Tufts composition students create works for talented young performers from Boston area schools
Ryan O’Connell, G16, has a question for Jehan Diaz, a talented 15-year-old viola player, as they sit together in a small room at Boston’s Symphony Hall: What has she enjoyed playing most with her school ensemble? Her reply is quick: tango composer Astor Piazzolla’s Libertango. Turns out, they both love it.
The two were matched in an unusual partnership between Tufts and Project STEP (String Training Education Program), an enrichment program that provides classical music training to talented middle and high school students from the Boston area. O’Connell, a graduate student in music composition, is one of four Tufts students who composed short pieces for Project STEP students this year.
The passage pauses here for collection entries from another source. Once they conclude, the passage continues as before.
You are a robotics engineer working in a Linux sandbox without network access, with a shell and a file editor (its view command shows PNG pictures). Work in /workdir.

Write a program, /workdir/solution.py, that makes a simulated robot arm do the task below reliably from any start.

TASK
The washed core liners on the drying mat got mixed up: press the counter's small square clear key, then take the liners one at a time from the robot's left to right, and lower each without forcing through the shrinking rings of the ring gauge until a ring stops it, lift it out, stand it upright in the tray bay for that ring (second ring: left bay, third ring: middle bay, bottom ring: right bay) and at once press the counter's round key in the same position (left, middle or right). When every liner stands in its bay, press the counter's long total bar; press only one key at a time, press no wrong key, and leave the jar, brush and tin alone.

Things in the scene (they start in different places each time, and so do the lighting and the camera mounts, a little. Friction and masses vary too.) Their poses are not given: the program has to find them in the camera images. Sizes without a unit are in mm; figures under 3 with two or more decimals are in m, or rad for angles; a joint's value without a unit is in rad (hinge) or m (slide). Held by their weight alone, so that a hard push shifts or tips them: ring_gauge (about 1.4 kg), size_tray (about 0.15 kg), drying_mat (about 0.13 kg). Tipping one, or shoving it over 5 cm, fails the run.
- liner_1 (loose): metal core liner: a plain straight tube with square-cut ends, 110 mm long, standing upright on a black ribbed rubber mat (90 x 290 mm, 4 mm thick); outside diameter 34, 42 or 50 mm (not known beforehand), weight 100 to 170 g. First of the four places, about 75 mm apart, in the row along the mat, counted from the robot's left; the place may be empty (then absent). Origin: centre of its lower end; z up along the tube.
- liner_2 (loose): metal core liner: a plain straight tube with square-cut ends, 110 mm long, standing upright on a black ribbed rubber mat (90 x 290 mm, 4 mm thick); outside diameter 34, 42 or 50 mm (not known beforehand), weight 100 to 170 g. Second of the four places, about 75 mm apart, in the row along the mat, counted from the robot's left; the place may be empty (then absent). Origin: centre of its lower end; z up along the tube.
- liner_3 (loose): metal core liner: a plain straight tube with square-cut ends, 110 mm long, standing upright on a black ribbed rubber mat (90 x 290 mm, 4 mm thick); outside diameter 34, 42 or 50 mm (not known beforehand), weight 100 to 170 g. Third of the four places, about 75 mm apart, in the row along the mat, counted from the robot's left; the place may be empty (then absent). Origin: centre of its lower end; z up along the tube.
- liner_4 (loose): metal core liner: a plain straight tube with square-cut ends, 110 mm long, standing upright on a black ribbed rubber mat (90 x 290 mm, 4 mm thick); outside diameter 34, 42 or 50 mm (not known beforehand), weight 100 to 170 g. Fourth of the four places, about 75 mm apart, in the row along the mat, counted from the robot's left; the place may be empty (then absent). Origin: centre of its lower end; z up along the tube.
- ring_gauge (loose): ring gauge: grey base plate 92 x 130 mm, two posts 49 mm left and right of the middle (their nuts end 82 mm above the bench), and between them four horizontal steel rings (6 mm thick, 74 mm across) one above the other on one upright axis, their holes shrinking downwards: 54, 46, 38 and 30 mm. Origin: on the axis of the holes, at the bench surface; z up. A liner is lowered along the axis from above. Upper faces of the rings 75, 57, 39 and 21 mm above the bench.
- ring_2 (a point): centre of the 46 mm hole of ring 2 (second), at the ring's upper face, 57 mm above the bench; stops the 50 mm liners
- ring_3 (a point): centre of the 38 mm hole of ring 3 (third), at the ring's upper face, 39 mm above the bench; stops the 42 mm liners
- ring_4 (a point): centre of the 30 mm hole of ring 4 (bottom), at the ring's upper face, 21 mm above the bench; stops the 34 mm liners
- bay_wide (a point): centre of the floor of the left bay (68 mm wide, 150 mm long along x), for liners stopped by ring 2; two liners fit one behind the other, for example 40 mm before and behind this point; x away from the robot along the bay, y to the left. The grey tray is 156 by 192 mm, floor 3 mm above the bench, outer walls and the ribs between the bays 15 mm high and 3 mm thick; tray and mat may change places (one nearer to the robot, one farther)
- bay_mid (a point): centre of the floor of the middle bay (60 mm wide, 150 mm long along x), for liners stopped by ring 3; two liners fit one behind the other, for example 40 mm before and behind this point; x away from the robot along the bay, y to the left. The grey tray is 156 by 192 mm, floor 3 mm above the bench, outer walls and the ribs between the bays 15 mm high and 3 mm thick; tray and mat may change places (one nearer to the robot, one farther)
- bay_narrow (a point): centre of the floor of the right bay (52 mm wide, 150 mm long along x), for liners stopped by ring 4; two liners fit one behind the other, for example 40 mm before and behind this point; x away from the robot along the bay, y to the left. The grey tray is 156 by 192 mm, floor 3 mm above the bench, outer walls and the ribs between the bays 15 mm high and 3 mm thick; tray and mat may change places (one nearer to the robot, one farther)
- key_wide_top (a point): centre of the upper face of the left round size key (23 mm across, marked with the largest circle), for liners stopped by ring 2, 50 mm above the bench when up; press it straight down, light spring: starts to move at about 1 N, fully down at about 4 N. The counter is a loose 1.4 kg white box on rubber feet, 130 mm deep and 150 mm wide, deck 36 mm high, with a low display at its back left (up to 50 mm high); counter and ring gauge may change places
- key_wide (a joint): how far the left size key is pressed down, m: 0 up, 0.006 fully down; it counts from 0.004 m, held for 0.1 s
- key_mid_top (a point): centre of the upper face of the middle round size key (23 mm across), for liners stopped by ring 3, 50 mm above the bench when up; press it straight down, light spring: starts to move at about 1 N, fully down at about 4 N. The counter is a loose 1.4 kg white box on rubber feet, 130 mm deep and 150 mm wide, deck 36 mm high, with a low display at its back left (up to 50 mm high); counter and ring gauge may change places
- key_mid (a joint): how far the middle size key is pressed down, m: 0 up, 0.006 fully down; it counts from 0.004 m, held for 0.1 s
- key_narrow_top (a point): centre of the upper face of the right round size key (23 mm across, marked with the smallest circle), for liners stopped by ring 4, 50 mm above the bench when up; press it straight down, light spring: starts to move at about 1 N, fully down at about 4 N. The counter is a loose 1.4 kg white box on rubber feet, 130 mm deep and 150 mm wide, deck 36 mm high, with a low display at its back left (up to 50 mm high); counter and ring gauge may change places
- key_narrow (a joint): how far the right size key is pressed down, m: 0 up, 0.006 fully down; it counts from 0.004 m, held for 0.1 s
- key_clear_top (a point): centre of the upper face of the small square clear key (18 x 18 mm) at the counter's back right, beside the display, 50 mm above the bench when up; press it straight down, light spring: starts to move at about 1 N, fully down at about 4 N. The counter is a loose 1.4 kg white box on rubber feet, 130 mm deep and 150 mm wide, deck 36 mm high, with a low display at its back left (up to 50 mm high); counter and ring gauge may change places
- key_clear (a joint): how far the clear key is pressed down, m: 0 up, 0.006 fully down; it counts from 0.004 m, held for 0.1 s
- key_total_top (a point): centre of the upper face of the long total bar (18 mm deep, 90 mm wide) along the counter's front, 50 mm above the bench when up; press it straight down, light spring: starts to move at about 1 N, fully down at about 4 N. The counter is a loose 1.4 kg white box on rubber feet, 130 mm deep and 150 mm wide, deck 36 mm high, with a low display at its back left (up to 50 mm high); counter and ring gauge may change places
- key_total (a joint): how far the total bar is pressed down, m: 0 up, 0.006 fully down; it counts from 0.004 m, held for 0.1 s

“Do you prefer tonal or atonal music?” continues O’Connell. Diaz says she is comfortable with both, and that she likes music in a minor key. It’s useful information for the young composer—he will keep it all in mind as he writes the piece for Diaz to perform in the Symphony Hall classroom for parents and friends.
“This is an amazing opportunity for our composition students to get off campus and engage with a musical community they might not otherwise meet,” says Shawn Jaeger, a lecturer in composition at Tufts who led the partnership this past year. “Our student-composers learn how to develop a rapport with a collaborator they’ve never met before, and create a piece that is tailored to the technical capabilities and musical interests of the performer.”
Javier Caballero, artistic director of Project STEP, sees similar relevance for the young performers. The collaboration, he says, helps bolster the young students’ confidence in playing new music, which they often perceive as difficult and scary.
“They feel that they’ve earned a badge of courage,” he says. And in the future, if they’re offered the chance to work with a living composer, “they won’t fear it. They will say, ‘Yes, that piece will be something I can own.’ ”
Music professor John McDonald started the Tufts/Project STEP partnership in 2015, after being approached by Lois Shapiro, a member of the ensemble Triple Helix and a faculty member at Wellesley College; she imagined that pairing two sides of the music equation—young performers with aspiring composition students—could be a powerfully creative experience.
He needed no convincing. “I love doing things with students rather than saying, do this, do that,” says McDonald, who adds that the program will continue anew in spring 2017 under the direction of music lecturer Eun Young Lee. “This kind of encounter takes us composers outside of ourselves. You have to make adjustments—you move it up an octave, or you add substance by adding another note or strengthen by removal. You learn.”
Slurs and High C's
A few weeks after that initial meeting last spring, O’Connell opens his laptop to show a reporter his composition in progress. Each composer’s piece is one to two minutes at most—“musical portraits,” as Jaeger calls them.
O’Connell has to figure out what works, and what doesn’t. In the case of the composition for Diaz, he is trying to incorporate tango with new music. His struggle is to overcome what he doesn’t have experience with—the fingering and bow work used to play the viola.
A trumpet player, O’Connell points in his composition to a slur, when notes are played without separation; he realized it was too long. “She’d make it to the end of her bow before she got to all these notes,” he says. “So she’s physically going to have a hard time doing that.” He made the necessary adjustment.
“In the beginning, I kept everything in this middle register and didn’t go up or down,” he adds. “Shawn noticed that and encouraged me to explore more—to consider single low notes with separate bowings instead of chords. In this new version, I go all the way down to this low A, and then two measures later, I’m up at a high C.” It’s that experimentation, O’Connell says—the small failures followed by little successes—that helps him overcome each hurdle in stride as he aims to stay true to the thread of the tones and the tango rhythm.
Music from the Heart
The collaboration between O’Connell and Diaz lasts less than two months, and the Project STEP students don’t have an abundance of time to practice. The “world premiere” of each new composition takes place on April 30, back in the same room where it all began at Symphony Hall. The performers are poised, and play their personalized short pieces with confidence.
O’Connell’s finished piece, aptly named Jehan’s Tango, is energetic, bold, surprising. The opening chord is an “attention grabber,” he says, and evolves into a “cool chord that sets an expectation for the rest of the harmonic content.” He based the piece on the general shape of Piazzolla’s Libertango more than on the tango rhythm itself. “I wanted to keep that feel, but I really like the idea of having a low note every downbeat,” he says.
He also paid attention to Diaz’s abilities as a young performer, and that gave rise to his own thoughts about what it means to make music. “Every time I write something for an instrument I haven’t had a lot of practice writing for, or in a style that I haven’t tried before, I can try out many different ideas,” he says. “When you share more complex knowledge with students, they understand and love the music more.”
Diaz received something she clearly treasures. “I keep the score in my music case and look at it every day,” she says. “It’s just such a nice feeling that someone composed something new, and they were thinking of me when they did it. It has my name on it and reflects something I enjoy. It’s a combination of everything that’s me.”